Due bimbe, un solo cuore

Il caso delle gemelline siamesi nate a Bologna sta facendo discutere l’Italia. Intervista a Daniela Notarfonso, vicepresidente nazionale di Scienza e vita
operazione chirurgica

Hanno due teste, quattro gambe, e sono unite da un unico cuore, malfunzionante, da un solo fegato e da un tratto dell’intestino. Si chiamano Rebecca e Lucia e sono due gemelline siamesi di due mesi nate, non senza difficoltà, a fine giugno a Bologna.

 

Insieme, prevedono i medici, non potranno vivere a lungo. Per entrambe i rischi sono altissimi. Qualche speranza può arrivare soltanto da una separazione dei due corpicini, ma quale scegliere? O, meglio, si può scegliere tra due vite umane e, per i genitori, tra due figli? E secondo quali criteri? Il caso, naturalmente, sta facendo molto discutere. E non manca chi critica i due genitori delle piccole, per averle fatte nascere. Eppure loro, residenti in un paesino della pianura padana, poco più che trentenni con altri due figli piccoli, sono un vero esempio per tutti. E, spiega chi li conosce, sono felici della scelta fatta. Nonostante tutto.

 

Daniela Notarfonso è medico bioeticista di Roma e direttore di un consultorio familiare, nonché vicepresidente nazionale di Scienza e vita.

 

Dottoressa, innanzi tutto, come si formano i gemelli siamesi? Si può adottare qualche forma di prevenzione?

«La nascita di gemelli omozigoti, derivanti cioè dalla divisione di un embrione nelle primissime fasi del suo sviluppo, è una evenienza che si osserva abbastanza frequentemente, quattro su mille nascite. Gli studi sui gemelli sono ormai molto sviluppati, sono state studiate le diverse etnie, l’esposizione a sostanze tossiche, l’età della madre… ma ancora non si è riusciti a capire veramente quale sia il motivo che inneschi il processo di divisione. Esiste certamente una familiarità ma è, e rimane tuttora, un evento misterioso, per il quale si determina la nascita di due persone che posseggono lo stesso patrimonio genetico, essendo stati generati dallo stesso embrione. Questo evento può avvenire entro la prima settimana di gestazione, e più avviene tardi, più facilmente si possono verificare incompletezze nel processo di divisione con la possibilità di giungere alla nascita di gemelli cosiddetti Siamesi (fortunatamente un’evenienza piuttosto rara). Non conoscendone le cause scatenanti, non è possibile pensare ad una strategia preventiva».

 

Le due gemelline hanno un unico cuore e un solo fegato. Il cardiochirurgo che dovrà effettuare l’intervento dice che deciderà quale far vivere in base ai migliori collegamenti che potrà effettuare tra gli organi. Altrimenti, entrambe potrebbero morire. Questa situazione è una grande prova per i genitori delle due bimbe. È giusto parlare di “dilemma etico”?
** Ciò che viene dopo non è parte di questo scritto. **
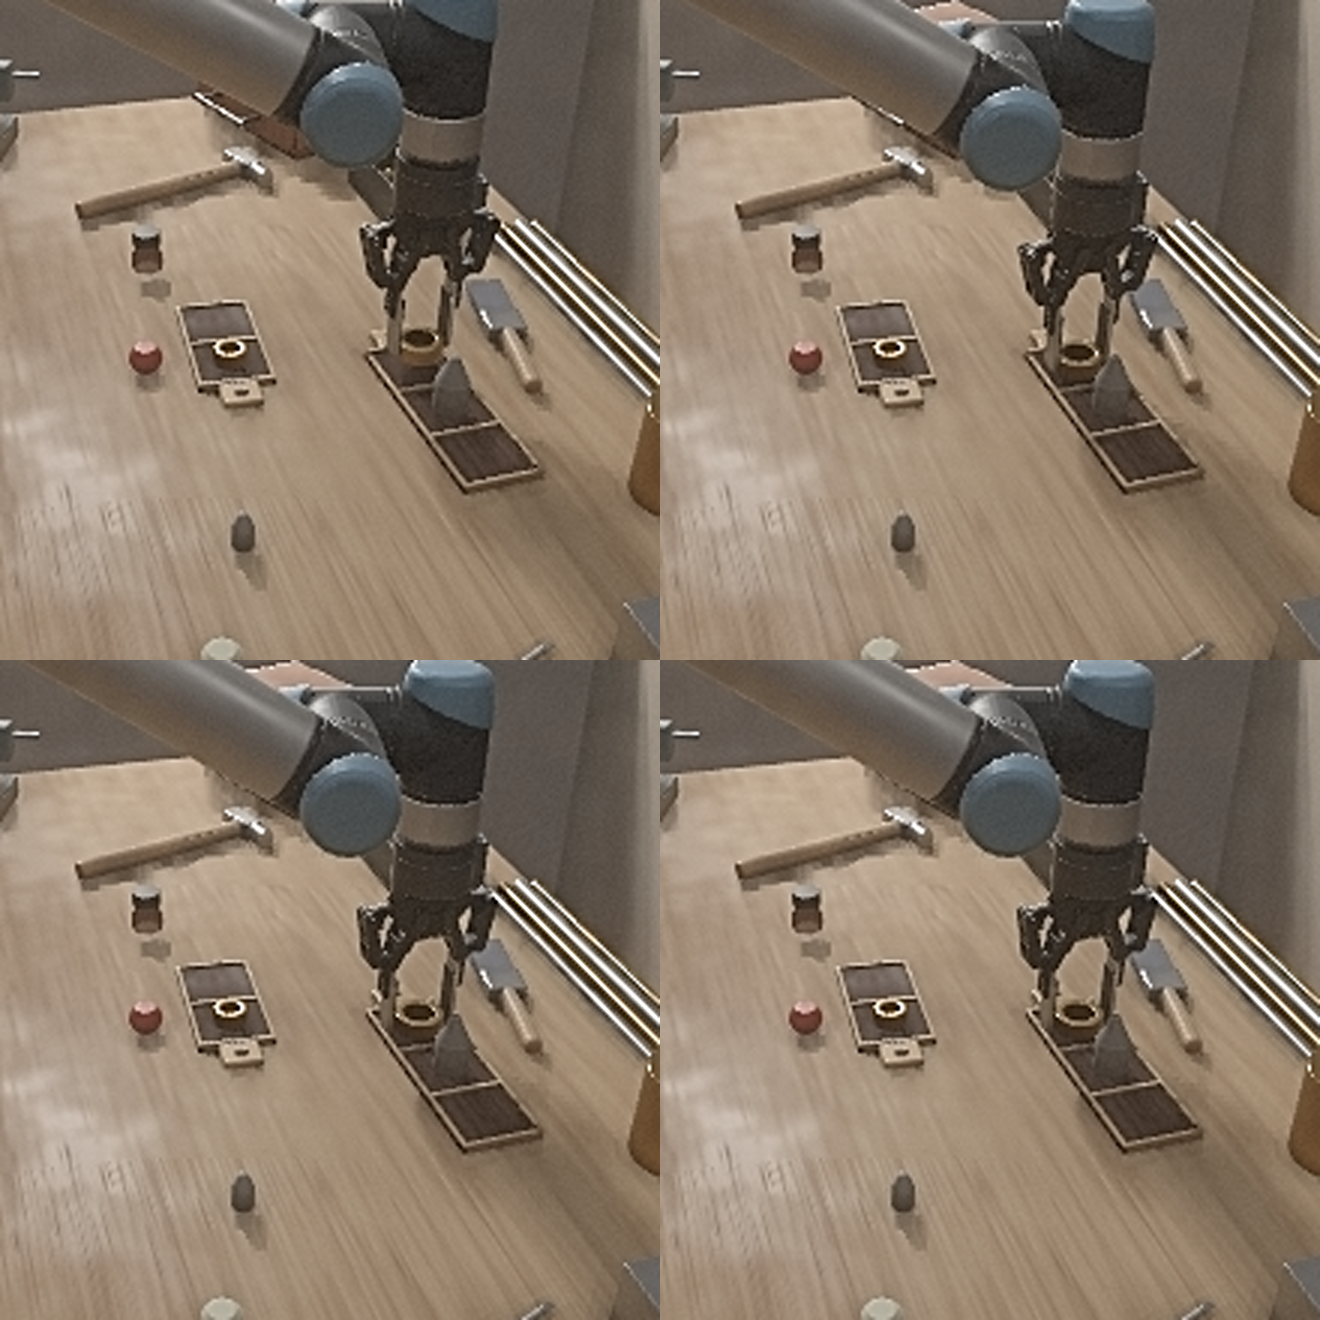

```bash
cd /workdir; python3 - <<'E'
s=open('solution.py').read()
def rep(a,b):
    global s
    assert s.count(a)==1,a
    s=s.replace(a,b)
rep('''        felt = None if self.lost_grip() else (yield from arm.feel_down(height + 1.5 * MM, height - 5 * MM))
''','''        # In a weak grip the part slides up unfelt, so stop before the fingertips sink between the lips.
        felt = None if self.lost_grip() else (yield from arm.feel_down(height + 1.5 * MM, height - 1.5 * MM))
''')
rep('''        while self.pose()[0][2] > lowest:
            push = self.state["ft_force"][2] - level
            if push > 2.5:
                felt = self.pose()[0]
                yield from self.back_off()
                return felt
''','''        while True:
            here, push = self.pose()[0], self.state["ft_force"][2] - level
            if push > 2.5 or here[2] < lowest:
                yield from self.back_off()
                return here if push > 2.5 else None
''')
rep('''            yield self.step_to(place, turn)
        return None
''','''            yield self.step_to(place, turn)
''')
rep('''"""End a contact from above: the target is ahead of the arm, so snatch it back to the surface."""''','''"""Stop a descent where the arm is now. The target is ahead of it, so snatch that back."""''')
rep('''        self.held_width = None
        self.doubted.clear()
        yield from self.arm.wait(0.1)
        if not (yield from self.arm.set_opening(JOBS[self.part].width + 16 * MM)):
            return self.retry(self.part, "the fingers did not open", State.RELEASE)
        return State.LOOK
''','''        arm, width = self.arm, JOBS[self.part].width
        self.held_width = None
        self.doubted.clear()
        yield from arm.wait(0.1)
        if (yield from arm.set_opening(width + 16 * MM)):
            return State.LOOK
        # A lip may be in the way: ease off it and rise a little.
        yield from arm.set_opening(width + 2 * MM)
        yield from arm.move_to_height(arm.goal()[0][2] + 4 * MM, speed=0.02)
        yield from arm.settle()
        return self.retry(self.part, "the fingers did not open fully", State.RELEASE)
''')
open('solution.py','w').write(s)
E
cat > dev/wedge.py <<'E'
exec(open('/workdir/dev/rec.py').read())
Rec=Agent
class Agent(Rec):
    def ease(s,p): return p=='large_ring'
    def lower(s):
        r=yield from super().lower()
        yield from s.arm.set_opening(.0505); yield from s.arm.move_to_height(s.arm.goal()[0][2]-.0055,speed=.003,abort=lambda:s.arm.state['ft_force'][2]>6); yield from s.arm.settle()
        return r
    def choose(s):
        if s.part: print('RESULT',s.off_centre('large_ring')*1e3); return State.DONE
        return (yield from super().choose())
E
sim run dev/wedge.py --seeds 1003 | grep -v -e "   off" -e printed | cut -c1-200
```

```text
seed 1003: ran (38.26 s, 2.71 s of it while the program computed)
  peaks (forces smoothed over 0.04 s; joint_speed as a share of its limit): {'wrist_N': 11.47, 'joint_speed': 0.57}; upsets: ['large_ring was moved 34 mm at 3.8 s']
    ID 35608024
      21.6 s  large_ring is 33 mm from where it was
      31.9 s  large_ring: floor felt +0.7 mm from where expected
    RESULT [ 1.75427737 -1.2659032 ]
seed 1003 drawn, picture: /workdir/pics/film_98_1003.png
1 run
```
«È un enorme problema etico! È una di quelle situazione nelle quali non ci sono soluzioni preconfezionate, ma la situazione va studiata attentamente, osservata con grande accuratezza, cercando di favorire il più possibile la vita di entrambe. Solo nel caso in cui (e purtroppo è un’eventualità probabile) insorgessero problemi in una delle due, o in tutt’e due, allora sarebbe lecito intervenire, per salvarne almeno una, ma solo quando si presentasse il problema. Bisogna stare molto attenti e rifuggire alla tentazione dello “sperimentare”, considerata la situazione limite».

 

Qualcuno ha criticato i genitori perché non hanno voluto abortire. Cosa ne pensa?

«Purtroppo, nel nostro tempo ogni deviazione dalla cosiddetta normalità giustifica la richiesta ed il ricorso all’aborto cosiddetto terapeutico per i danni psico- fisici che la nascita di un figlio disabile potrebbe avere sulla madre. La testimonianza di accoglienza che hanno dato questi genitori è ancora più grande proprio perché è avvenuta in una situazione ostile nella quale, per un ribaltamento paradossale delle questioni in gioco, chi sceglie la vita si deve quasi “giustificare”.

«Mi sembrano molto sagge le parole del direttore del dipartimento salute della donna, del bambino e dell’adolescente dell’ospedale Sant’Orsola Malpighi, il prof. Lima, che in una intervista ha detto “se dovessimo estremizzare questo ragionamento dovremmo abbandonare tante persone che subiscono traumi stradali o ictus. Io do una lettura opposta, questi due genitori hanno avuto un coraggio da leoni”.

«Speriamo che la comunità sia capace, invece, di riconoscere la bellezza di una scelta così, capace di stare accanto a chi vive una situazione di disabilità, anche grave, prendendosi cura di queste vite con amore».